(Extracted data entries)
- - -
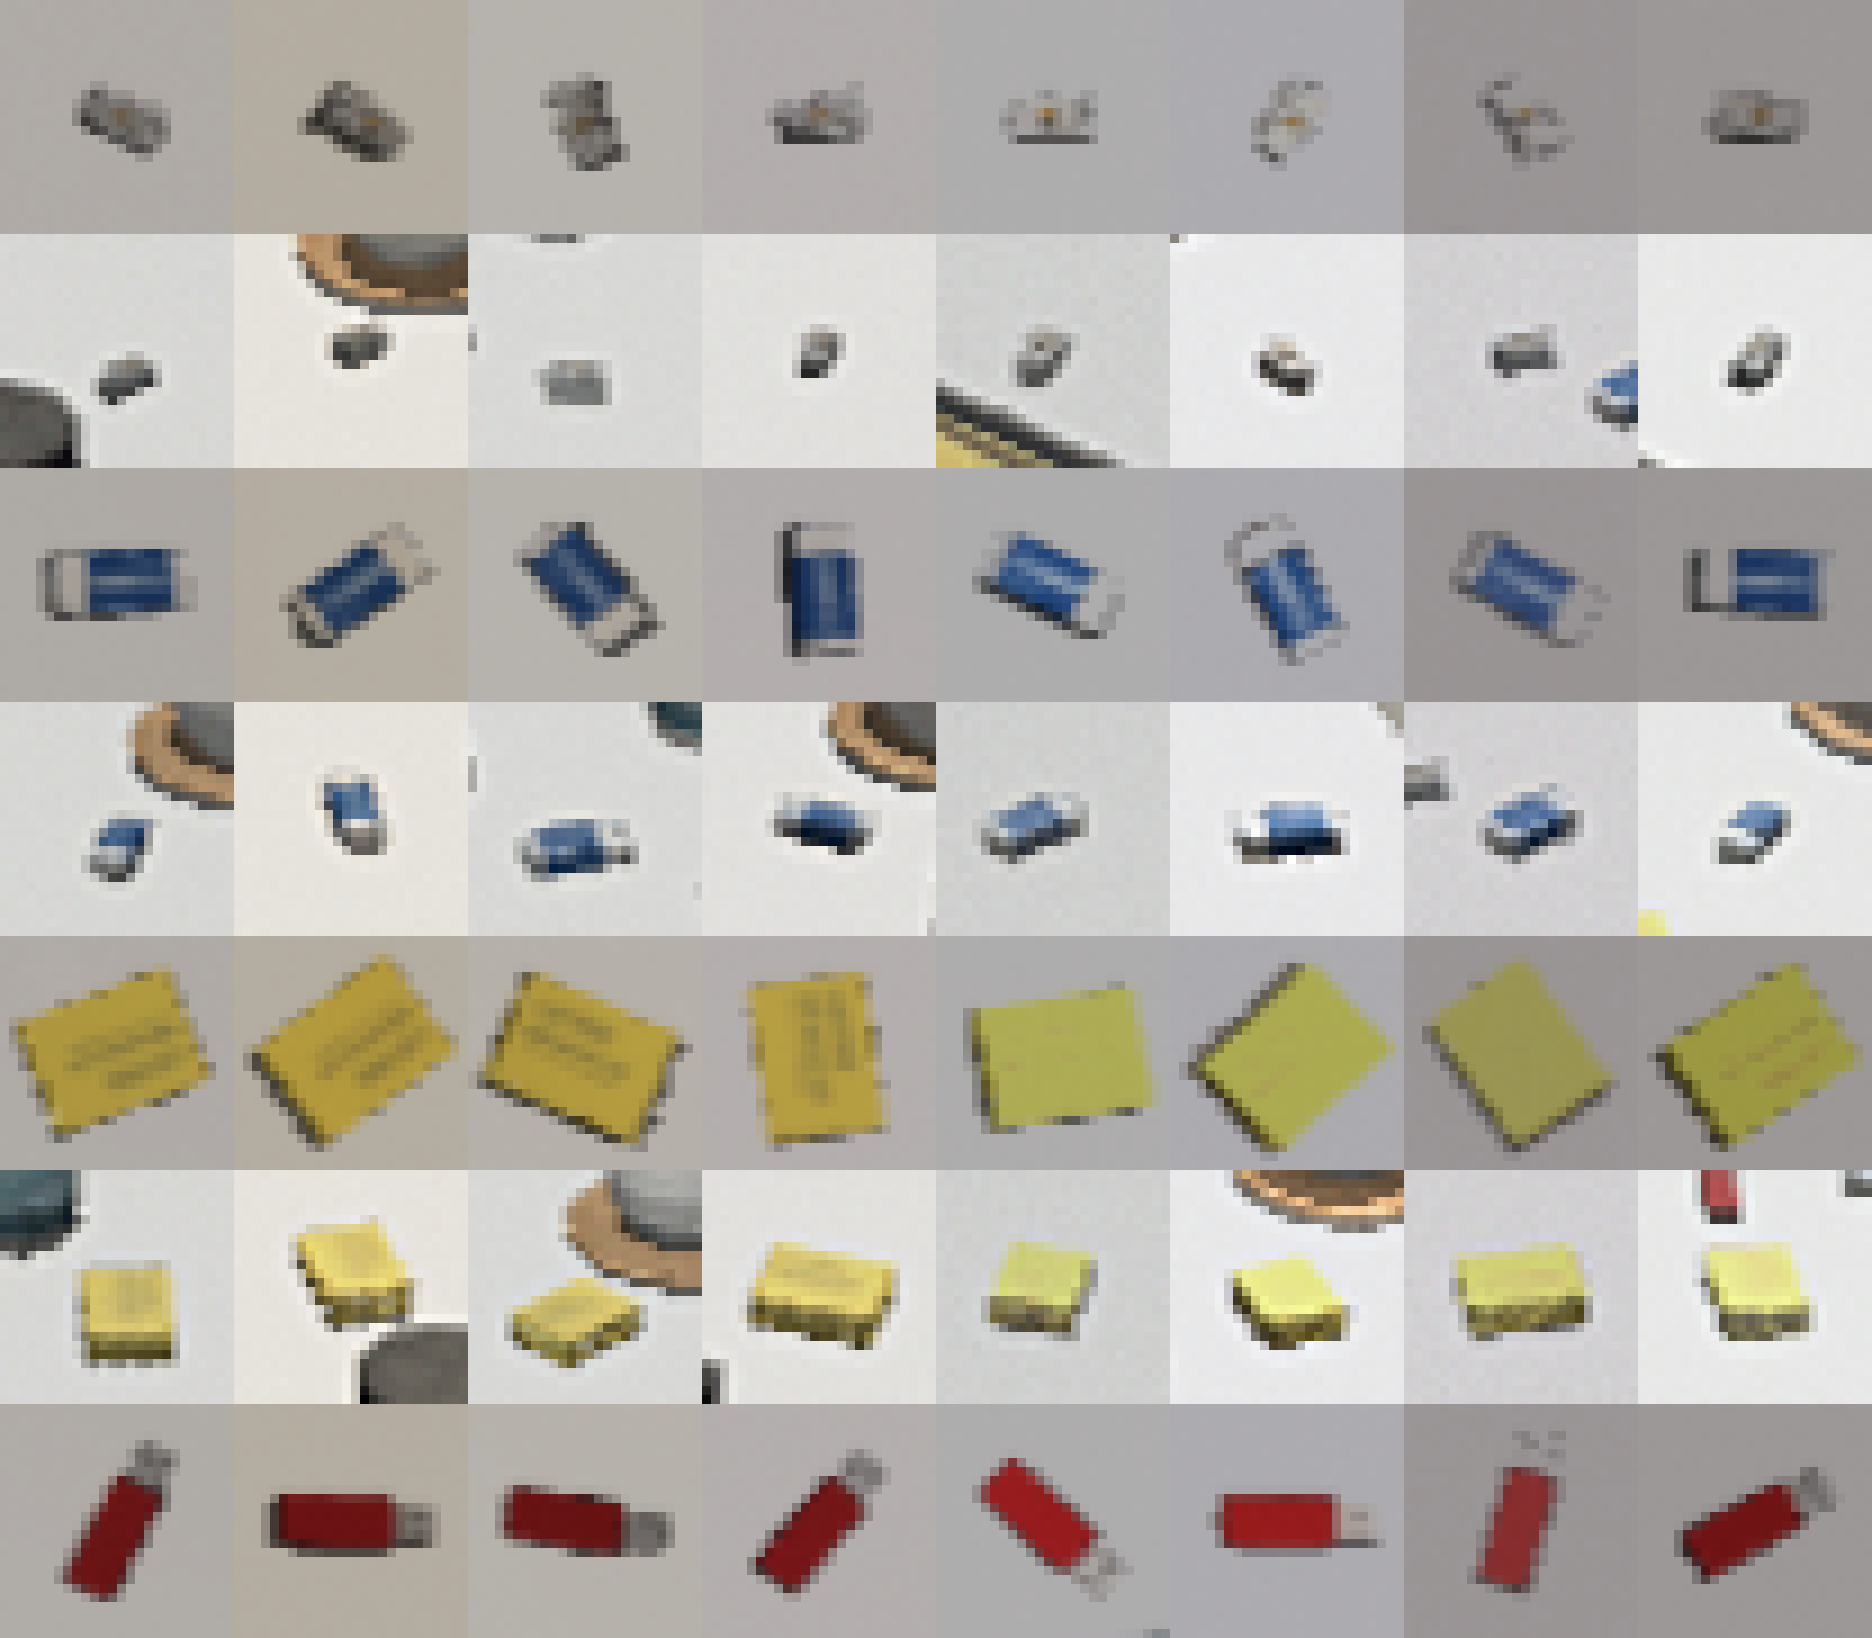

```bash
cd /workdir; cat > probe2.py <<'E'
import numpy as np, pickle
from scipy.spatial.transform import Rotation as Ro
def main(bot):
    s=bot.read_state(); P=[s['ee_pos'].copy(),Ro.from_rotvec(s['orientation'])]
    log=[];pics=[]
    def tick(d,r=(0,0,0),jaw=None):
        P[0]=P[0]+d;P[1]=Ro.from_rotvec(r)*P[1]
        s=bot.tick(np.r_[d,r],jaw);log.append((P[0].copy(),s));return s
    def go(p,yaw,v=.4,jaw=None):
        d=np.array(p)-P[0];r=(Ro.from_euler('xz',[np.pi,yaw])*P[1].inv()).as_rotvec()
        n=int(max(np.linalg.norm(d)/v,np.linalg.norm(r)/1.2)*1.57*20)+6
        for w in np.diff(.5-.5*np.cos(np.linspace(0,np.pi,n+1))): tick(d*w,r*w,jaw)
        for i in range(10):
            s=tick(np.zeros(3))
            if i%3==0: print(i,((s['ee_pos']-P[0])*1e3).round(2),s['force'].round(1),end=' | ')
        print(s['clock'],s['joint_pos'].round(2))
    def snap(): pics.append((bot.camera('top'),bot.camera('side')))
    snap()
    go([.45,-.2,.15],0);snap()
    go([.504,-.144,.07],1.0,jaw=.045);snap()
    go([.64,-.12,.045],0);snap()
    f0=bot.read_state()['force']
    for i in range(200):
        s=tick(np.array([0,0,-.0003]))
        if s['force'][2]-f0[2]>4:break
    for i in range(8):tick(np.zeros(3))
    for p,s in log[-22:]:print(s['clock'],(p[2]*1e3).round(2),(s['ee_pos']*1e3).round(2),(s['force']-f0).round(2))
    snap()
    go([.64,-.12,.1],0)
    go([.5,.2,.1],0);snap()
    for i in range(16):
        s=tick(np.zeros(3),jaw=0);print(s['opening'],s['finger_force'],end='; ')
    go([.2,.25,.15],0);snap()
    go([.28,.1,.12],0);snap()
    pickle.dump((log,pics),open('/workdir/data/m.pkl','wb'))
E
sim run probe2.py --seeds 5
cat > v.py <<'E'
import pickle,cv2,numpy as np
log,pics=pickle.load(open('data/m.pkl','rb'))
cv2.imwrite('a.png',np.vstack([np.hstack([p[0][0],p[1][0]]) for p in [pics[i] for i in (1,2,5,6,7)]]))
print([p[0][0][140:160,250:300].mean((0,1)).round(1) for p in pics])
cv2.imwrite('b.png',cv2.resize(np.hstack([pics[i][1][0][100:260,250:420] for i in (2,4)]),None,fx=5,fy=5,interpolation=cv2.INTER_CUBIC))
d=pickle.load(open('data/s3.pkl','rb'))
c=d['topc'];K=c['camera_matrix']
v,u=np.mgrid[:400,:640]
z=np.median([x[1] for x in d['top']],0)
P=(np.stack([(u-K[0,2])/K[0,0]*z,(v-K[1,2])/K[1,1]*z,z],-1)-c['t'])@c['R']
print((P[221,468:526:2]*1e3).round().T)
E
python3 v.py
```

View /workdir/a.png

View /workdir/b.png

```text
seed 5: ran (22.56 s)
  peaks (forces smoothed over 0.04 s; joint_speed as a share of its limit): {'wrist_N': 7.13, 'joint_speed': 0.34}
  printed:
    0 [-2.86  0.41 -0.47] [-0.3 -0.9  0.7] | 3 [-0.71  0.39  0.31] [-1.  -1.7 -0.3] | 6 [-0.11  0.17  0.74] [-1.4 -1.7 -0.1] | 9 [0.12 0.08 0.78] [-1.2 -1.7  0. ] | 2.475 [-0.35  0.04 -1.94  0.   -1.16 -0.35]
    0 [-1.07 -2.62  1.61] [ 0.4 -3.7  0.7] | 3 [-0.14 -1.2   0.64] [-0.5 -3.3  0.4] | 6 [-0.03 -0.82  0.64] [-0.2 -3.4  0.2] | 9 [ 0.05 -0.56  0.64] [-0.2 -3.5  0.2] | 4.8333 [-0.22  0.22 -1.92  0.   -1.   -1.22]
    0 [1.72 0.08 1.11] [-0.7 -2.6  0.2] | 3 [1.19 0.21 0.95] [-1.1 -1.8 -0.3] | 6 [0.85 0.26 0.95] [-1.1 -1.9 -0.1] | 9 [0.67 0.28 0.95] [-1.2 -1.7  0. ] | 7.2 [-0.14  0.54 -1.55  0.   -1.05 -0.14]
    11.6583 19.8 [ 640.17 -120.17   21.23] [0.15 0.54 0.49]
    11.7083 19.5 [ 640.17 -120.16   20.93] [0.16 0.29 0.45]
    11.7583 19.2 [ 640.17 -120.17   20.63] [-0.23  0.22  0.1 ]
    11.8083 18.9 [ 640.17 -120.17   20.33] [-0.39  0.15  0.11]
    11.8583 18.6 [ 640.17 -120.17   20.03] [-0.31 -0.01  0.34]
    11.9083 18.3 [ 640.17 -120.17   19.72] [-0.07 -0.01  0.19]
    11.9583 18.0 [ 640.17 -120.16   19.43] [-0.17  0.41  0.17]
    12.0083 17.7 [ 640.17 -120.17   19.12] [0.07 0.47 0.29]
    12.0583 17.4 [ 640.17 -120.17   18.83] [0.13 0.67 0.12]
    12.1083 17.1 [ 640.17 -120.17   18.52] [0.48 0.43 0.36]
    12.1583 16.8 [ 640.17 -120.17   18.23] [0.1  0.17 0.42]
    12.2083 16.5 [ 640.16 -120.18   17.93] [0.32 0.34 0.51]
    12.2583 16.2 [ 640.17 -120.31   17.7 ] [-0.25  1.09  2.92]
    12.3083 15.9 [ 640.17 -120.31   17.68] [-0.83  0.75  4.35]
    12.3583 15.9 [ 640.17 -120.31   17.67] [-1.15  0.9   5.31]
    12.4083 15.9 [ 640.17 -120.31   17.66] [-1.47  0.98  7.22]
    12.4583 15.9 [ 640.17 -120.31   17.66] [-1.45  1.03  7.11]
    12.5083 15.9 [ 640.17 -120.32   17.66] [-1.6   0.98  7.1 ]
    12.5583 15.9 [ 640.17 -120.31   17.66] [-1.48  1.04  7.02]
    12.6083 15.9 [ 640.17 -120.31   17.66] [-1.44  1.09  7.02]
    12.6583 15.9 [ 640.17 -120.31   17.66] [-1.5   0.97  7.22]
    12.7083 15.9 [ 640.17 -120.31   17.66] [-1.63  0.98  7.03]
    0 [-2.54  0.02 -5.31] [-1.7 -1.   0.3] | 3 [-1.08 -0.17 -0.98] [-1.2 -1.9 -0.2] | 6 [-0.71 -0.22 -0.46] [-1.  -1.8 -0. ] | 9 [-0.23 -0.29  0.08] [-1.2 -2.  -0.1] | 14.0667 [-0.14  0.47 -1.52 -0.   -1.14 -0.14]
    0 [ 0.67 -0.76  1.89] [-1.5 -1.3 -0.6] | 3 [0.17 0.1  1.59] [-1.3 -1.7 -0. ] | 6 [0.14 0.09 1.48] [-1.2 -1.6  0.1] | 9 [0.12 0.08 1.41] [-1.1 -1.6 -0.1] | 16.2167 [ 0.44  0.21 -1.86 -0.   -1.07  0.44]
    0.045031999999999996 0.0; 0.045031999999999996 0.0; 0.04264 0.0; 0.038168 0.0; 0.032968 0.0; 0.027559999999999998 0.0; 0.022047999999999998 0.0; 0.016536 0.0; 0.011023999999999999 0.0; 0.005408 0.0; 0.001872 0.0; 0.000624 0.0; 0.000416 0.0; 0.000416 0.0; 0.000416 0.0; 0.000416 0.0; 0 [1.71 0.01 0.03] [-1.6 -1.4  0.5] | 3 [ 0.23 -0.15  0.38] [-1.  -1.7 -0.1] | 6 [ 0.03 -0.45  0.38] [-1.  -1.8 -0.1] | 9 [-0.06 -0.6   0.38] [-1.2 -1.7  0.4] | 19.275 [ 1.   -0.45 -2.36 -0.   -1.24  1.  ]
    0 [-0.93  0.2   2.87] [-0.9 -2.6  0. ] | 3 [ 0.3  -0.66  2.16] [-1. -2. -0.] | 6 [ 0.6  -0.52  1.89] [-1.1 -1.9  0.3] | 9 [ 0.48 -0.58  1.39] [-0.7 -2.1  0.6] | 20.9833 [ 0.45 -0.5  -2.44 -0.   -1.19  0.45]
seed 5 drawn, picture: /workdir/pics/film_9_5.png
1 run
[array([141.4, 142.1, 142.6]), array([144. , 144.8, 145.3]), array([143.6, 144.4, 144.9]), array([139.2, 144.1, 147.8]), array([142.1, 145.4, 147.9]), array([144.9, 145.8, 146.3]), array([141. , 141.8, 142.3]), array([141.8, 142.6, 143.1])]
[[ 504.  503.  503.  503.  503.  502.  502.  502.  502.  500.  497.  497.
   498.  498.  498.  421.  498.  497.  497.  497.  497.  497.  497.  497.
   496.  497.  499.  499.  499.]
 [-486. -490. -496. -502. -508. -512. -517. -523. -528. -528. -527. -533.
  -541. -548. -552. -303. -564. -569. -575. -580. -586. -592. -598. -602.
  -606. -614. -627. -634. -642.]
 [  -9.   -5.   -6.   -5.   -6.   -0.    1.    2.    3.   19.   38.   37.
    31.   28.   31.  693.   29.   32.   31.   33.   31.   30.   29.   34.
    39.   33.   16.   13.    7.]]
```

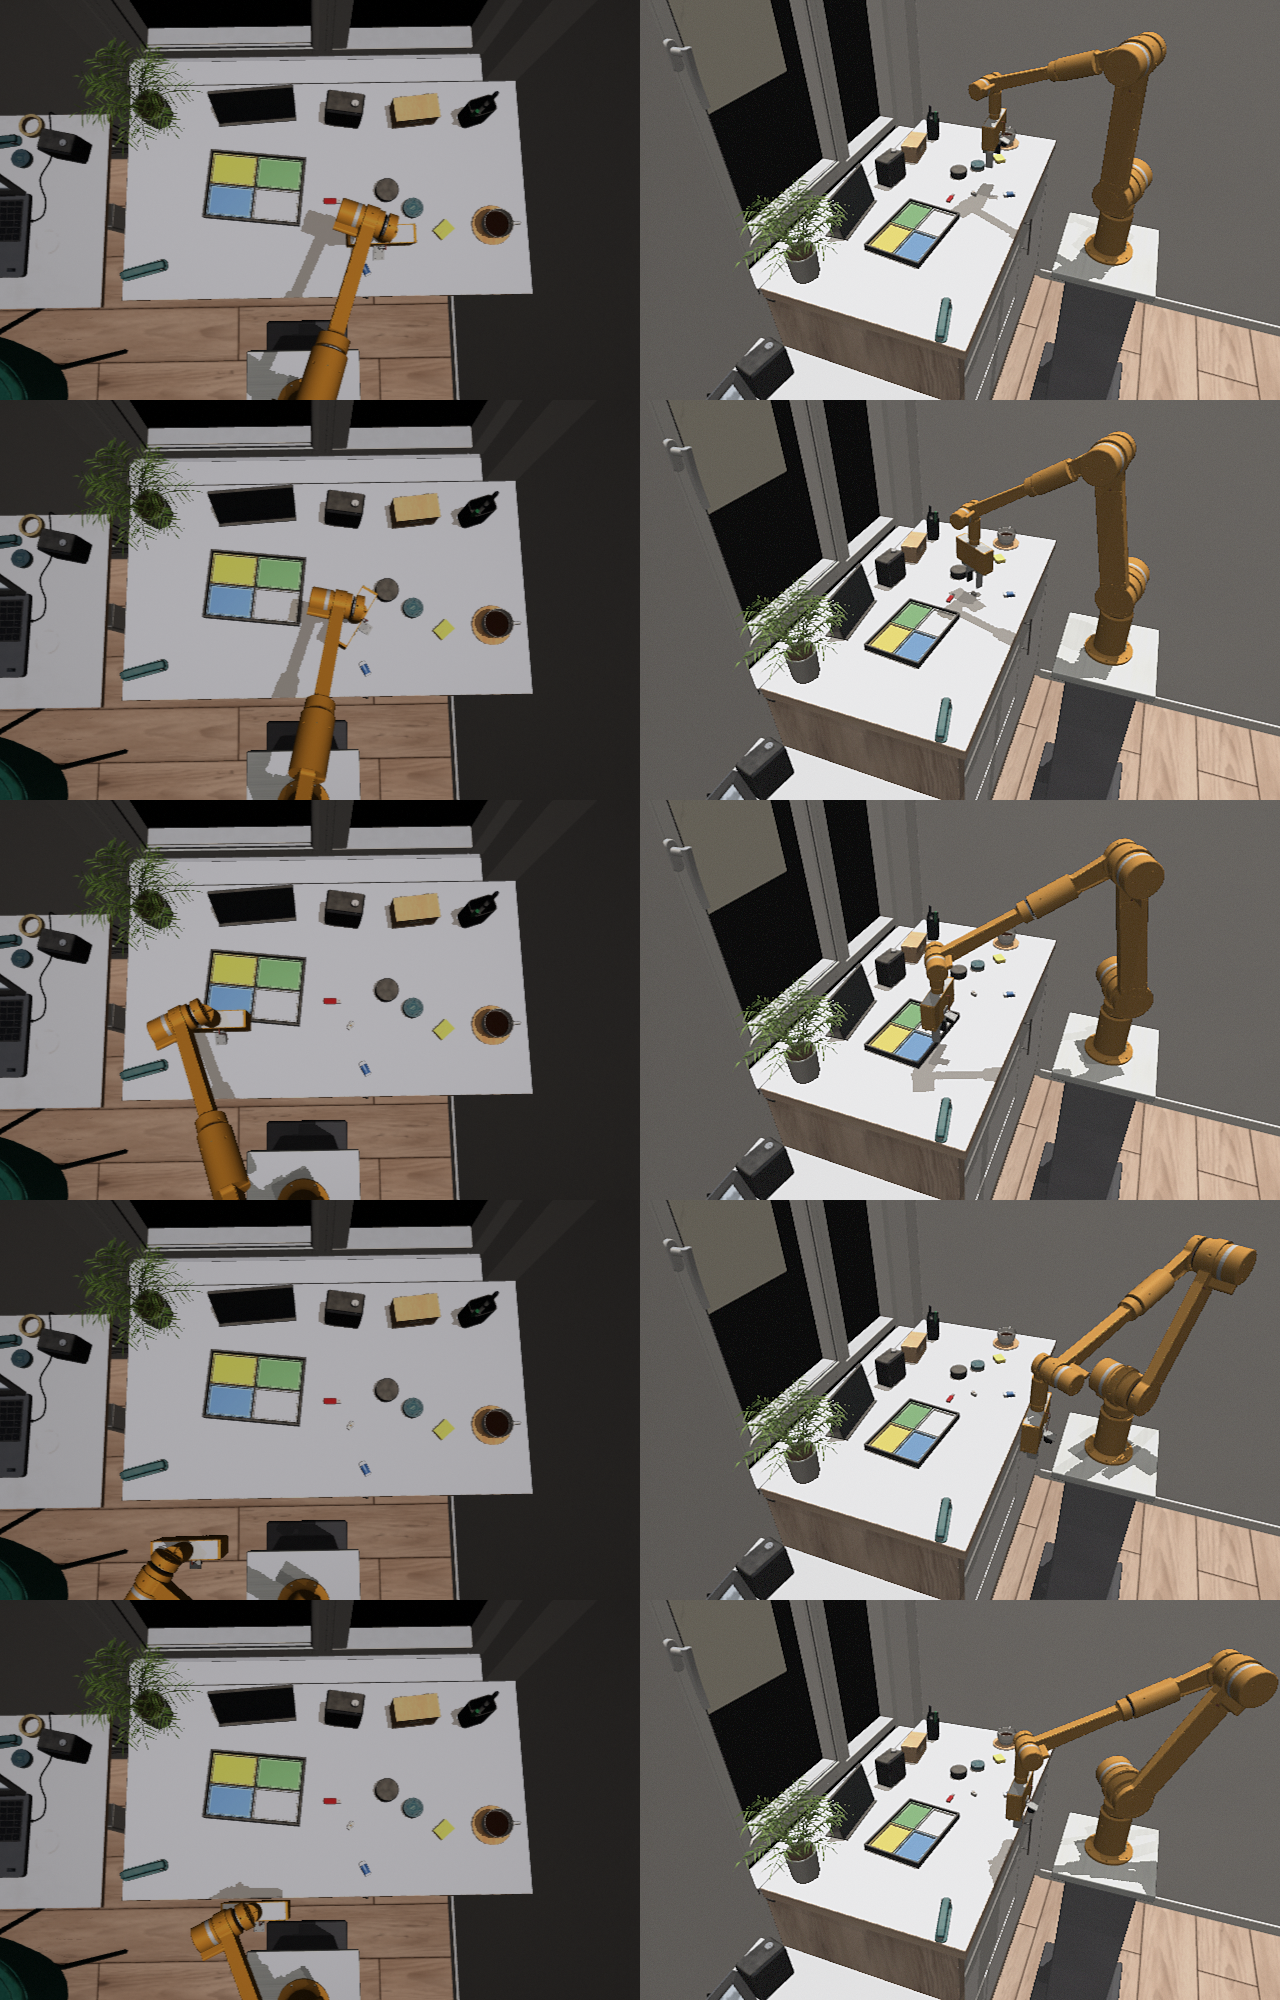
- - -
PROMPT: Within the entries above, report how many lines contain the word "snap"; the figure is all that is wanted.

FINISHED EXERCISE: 9